These charts look absolutely horrible and paint a very bearish picture. I would advise against trying to pick up any longs up this time as this market could really gain momentum to the downside. I’m sure many are hoping for a bounce (including myself) to short more and that logic will probably work against the masses. It would not surprise me to see us down another 200 points on the Dow tomorrow. I’m sure Christian is doing a happy dance after today’s bull slaughterfest and feeling very good about his bearish stance over the last month. I myself would rather take advantage of the up move and the down move and save myself the pain of holding shorts when the market was rising.

AMAT could be a stock to that has more downside to go. I’ll be watching it for opportunities to short intraday in the coming days.

12 Responses to “Maybe I Should Not Have Covered…”

  1. jeremy Says:

    Thanks for the comic relief, now I have a mental picture of Christian doing his 'happy dance' – in my mind it's the 'running man' for sure.

    I may be pushing my luck, but I am still holding my shorts – If we get a gap down off the hop tomorrow I'll go to cash and see what plays out from there.

  2. Abdul Rahim Says:

    He got it right now and with lots on bad news now, there is little reason for the market to go up. Many charts I scans are pointing toward a downtrend. Newspapers printing more bad news on top of already bad news. The press make it worse; "Desperate villages fight advancing flames near Moscow; Bread prices soar in drought hit Russia; China/Pakistan massive flood and mudslide; Dollar surges over global economic fears; Market facing suicide squeeze; Cramer: Why you should buy gold right now; Art Cashin: Watch this S&P resistance level" and many more Yadi Yada Yadaa. The reporters love to print disaster news at the right time. They are doing their job.

  3. Jack Damn Says:

    I like AMAT on the downside as well:

    ? (60-min chart)

    I played it short today and picked up some good money on it. There are a lot of good looking shorts at the moment.

    I'm not entirely convinced the market is ready to roll over yet though. Every time I put on my bear suit and load up on shorts, we seem to head fake and move higher.

    I'd like to print well below $SPX 1050 before I really begin pounding the shorts. We were at 1050 in Sept. of '09 and we're almost there again in Aug. of '10.

    Range bound.

  4. jeremy Says:

    I agree that the media in general likes to push 'bad' news at us, 'good' news isn't really worth reporting on for news agencies. However, when it comes to the US market coverage, rarely if ever do they focus on the 'truth' of how bad things are. It's always sugar coating every 'bad' data point or blatantly ignoring how the Fed, state's and cities are all broke and the masses are unemployed. The truth eventually will come home to roost.

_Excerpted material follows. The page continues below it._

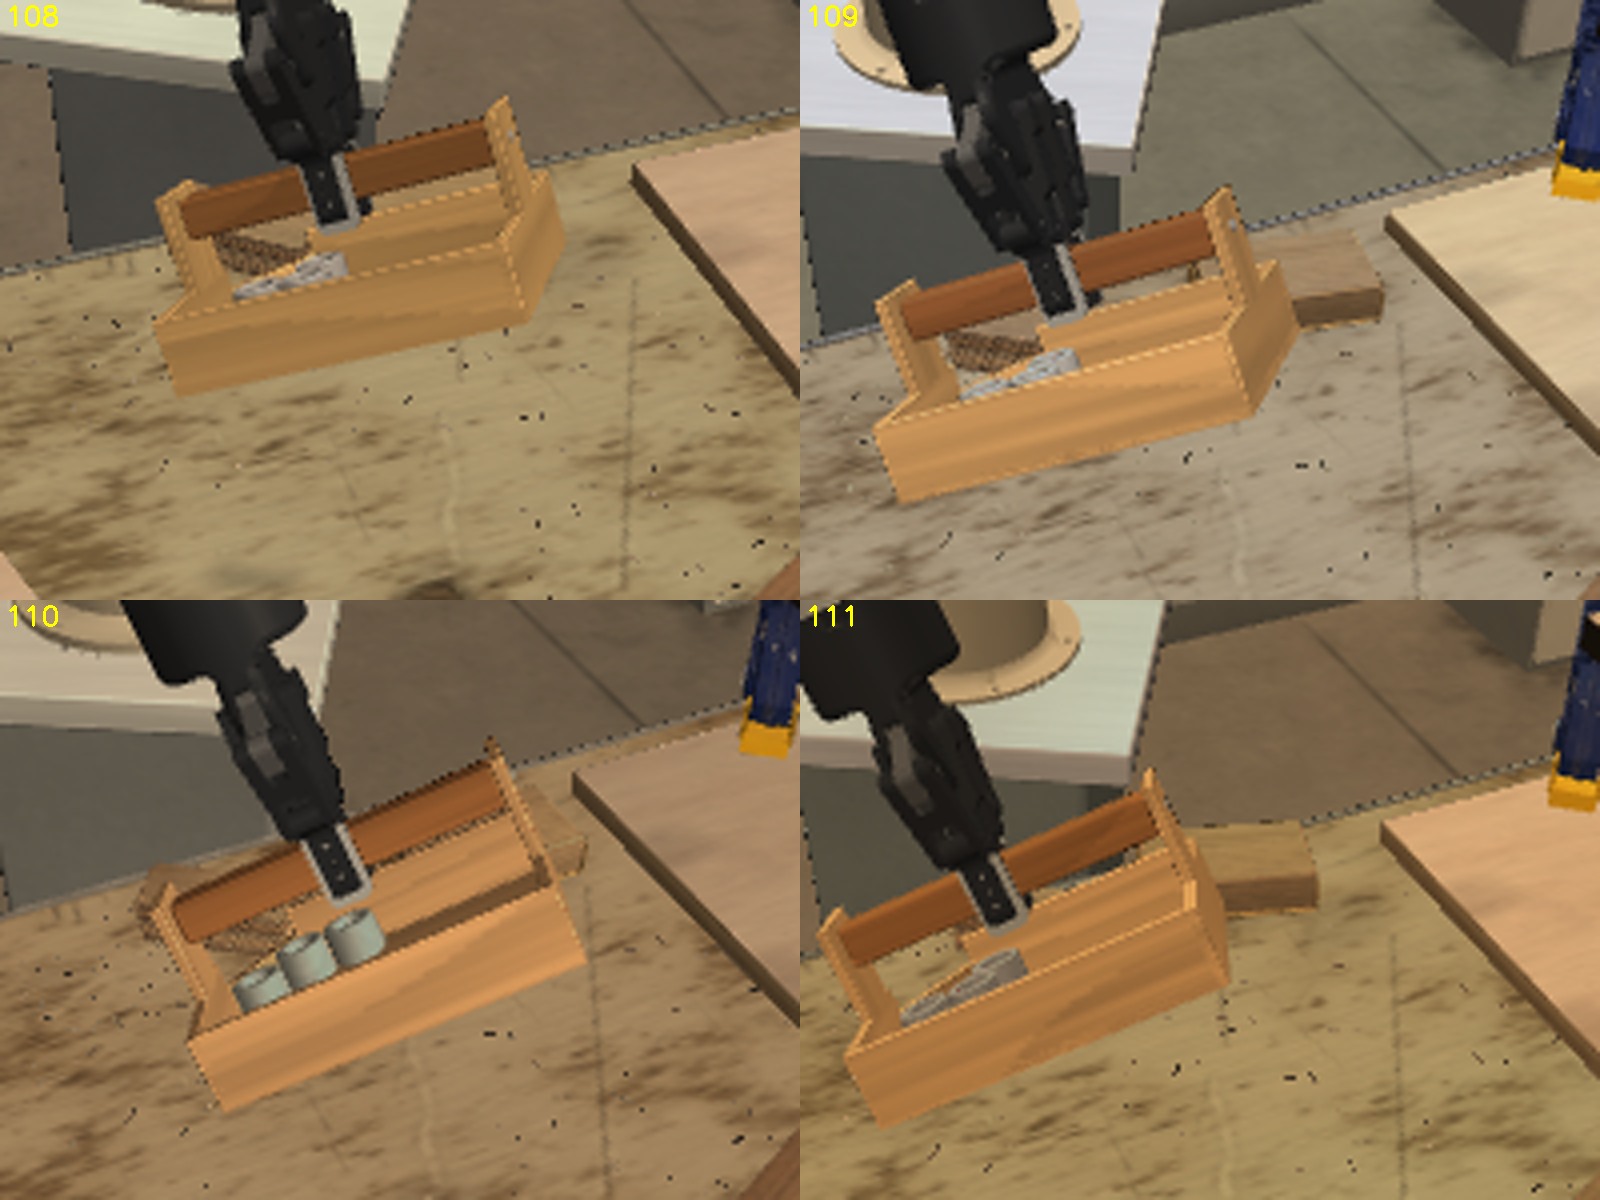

    That being said, I look forward to riding the next 'push' up by helicopter Ben (Liberty 33's PPT)and the HFT bots. Money is money, whether it's made on the way up or the way down.

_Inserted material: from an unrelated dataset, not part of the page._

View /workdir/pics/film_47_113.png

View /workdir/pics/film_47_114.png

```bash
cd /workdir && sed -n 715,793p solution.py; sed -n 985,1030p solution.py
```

    Keep up the great work Jeff, look fwd. to your next post.

  5. pal Says:

    July low will be taken down for sure — but i think it has some more time to go

    in short term it looks very bullish! to me … trap and kill the bears! move (have to wait and watch how it plays out)

  6. Merc Says:

    Good post, Jeff. Maybe you did the Safety Dance by exiting your shorts already. Obscure 80s reference there.

    FWIW, we're up to 74 new 52 week lows. The Hindenburg omen requires 75. All the other omen requirements have been fulfilled.

    Just sayin.

  7. pal Says:

    Merc, for Hindenburg omen to play and crash to occur i don't hear any major bad news than we have already heard (may be it is in the pipe! 🙂 )

  8. Merc Says:

    Here is a good link on the Hindenburg stuff.

    Some of these requirements seem only tangentially related to a sick market but so be it. And of course this indicator is not perfect. Like everything else in this world, caveat emptor.

    I don't base any investment decisions on this stuff but I'm pretty bearish for the usual mix of fundamental and technical reasons. Feel free to take that as a contrarian indicator. 🙂

    Pal, I'm not sure that a crash would require another dose of "bad" news. Maybe just more data that indicates a double dip. I think there is still a lot of money in the market that assumes a gradual, if slow recovery. They could be disappointed.